Book Review by Eileen Love

 Well, let’s at any rate come clean. Prayer is irksome. An excuse to omit it is never unwelcome. When it is over, this casts a feeling of relief and holiday over the rest of the day.  We are reluctant to begin. We are delighted to finish.  While we are at prayer, but not while we are reading a novel, or solving a crossword puzzle, any trifle is enough to distract us. And we know we are not alone in this.

- C.S. Lewis                                                     

Such is the beginning of this delightful book on prayer. It starts with acknowledging the problem that we humans fret over prayer. We fear we do not pray as we ought and we suspect others have the problem too. Even more vexing is the suspicion that somewhere out there, others are ahead of us in their more highly evolved prayer lives.

Worry no more. Tim Gray knows how you feel. And he can help you.

He is the perfect guide to introduce readers to the type of prayer called lectio divina (Latin for divine reading). Dr. Gray is a well-known professor of Sacred Scripture and has dedicated his life to helping others delve into the Word of God and discover the treasures within the Bible.

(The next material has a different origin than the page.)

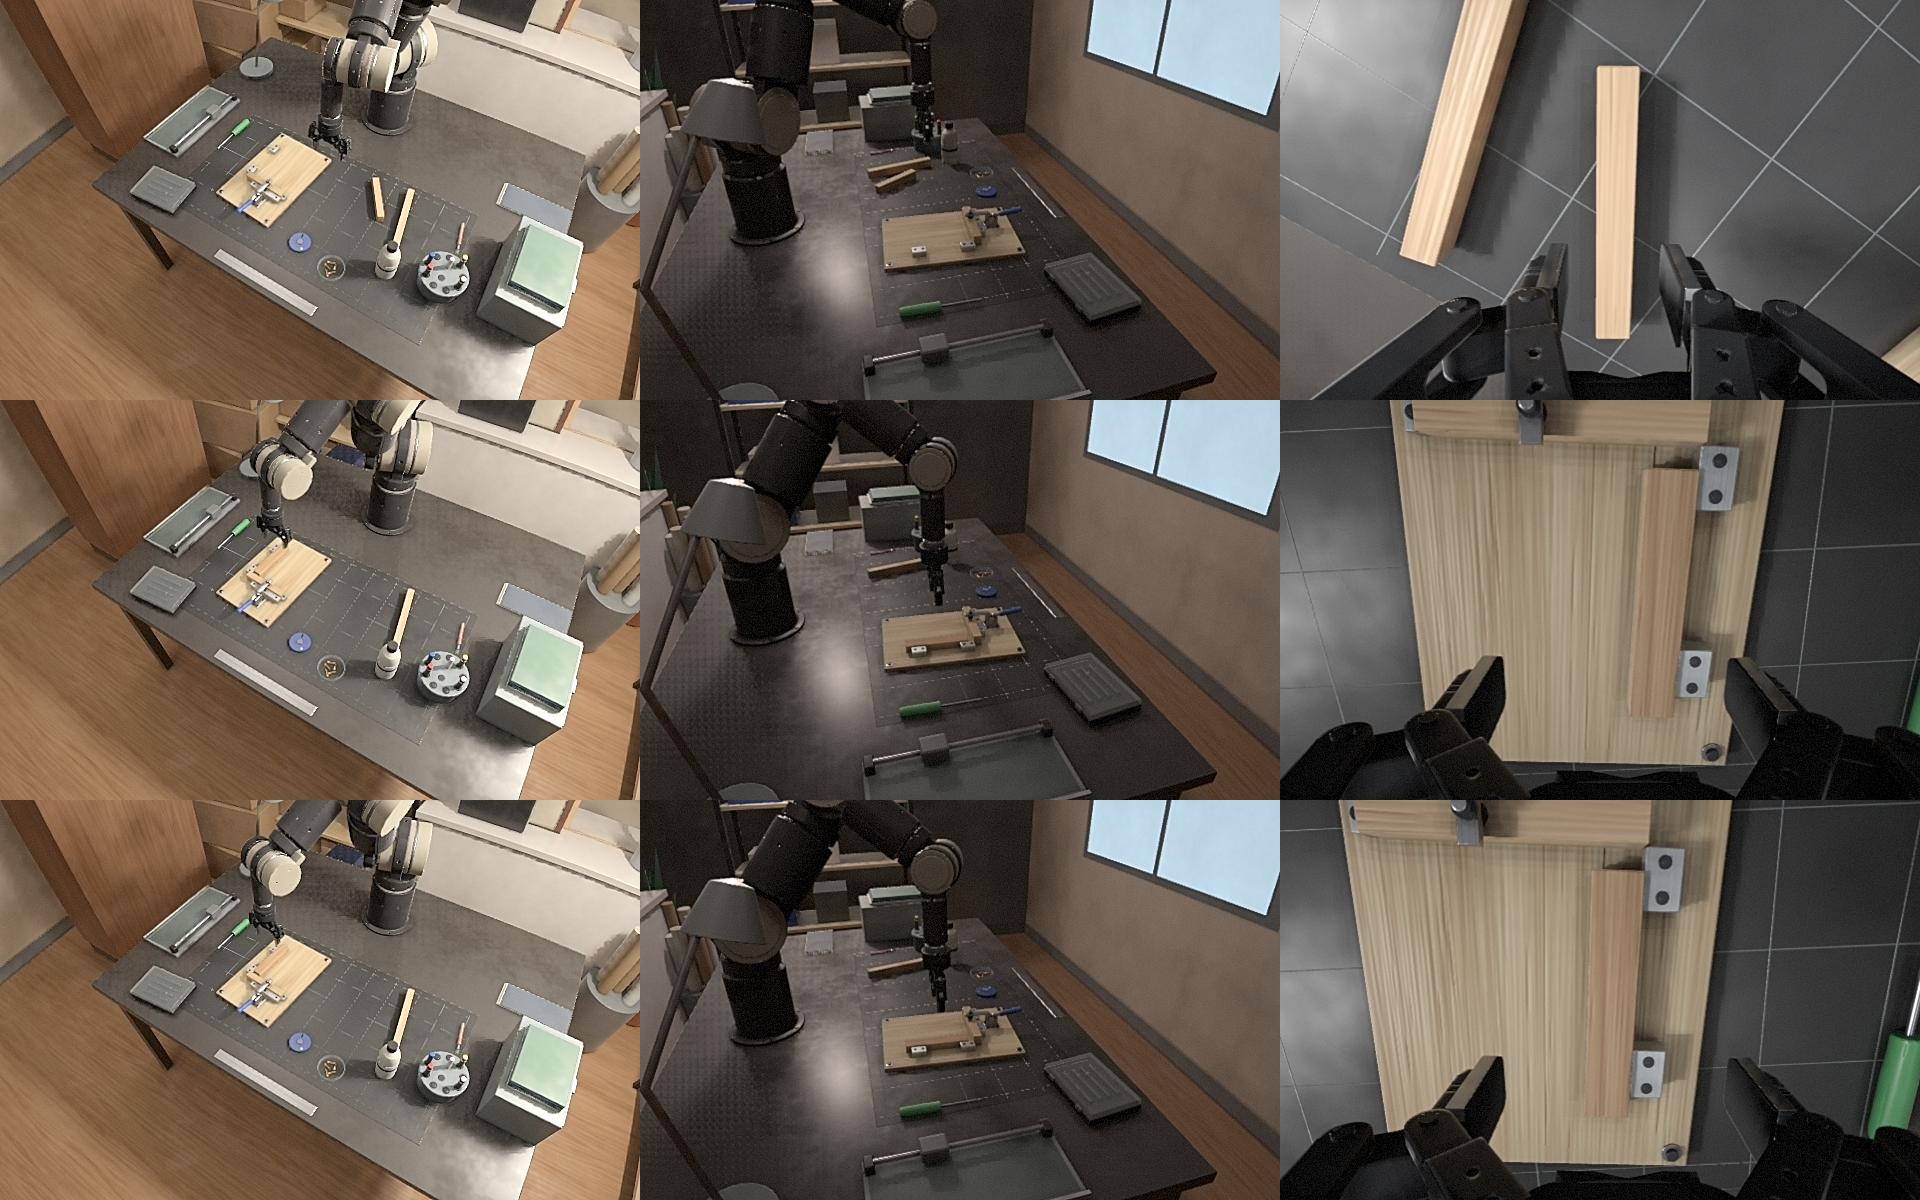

Using examples from the lives of the saints, Dr. Gray shows us that Scripture is like a divine love letter. Because the saints were so in love with God, they returned again and again to the Good Book to soak up God’s words to them, much the way a lover handles a written card from the beloved. Our author teaches us that all saints have this in common – they regard Scripture as writings addressed to them.  We should do the same.

Step by step, Tim Gray takes readers through the four stages of lectio divina: reading, meditation, prayer and contemplation. He teaches that there is a progression here; first, we read, carefully collecting images, phrases and themes. Then we meditate on these things that have occurred to us. This meditation naturally leads to a prayerful dialogue, after which we arrive at contemplation, a peaceful resting place in which we experience God and joy takes hold of our inmost being.

Because our author is so steeped in Sacred Scripture, he easily weaves biblical verses throughout his writings, quoting from Psalms, Wisdom literature, the Gospels and Epistles, bringing Old and New Testaments into a perfect synthesis that naturally moves the heart to pray.

You will love this book. Take it with you as a companion to your next Holy Hour. Read it in the quiet moments at the end of the day. It will teach you the best lesson of all -how to become a better pray-er.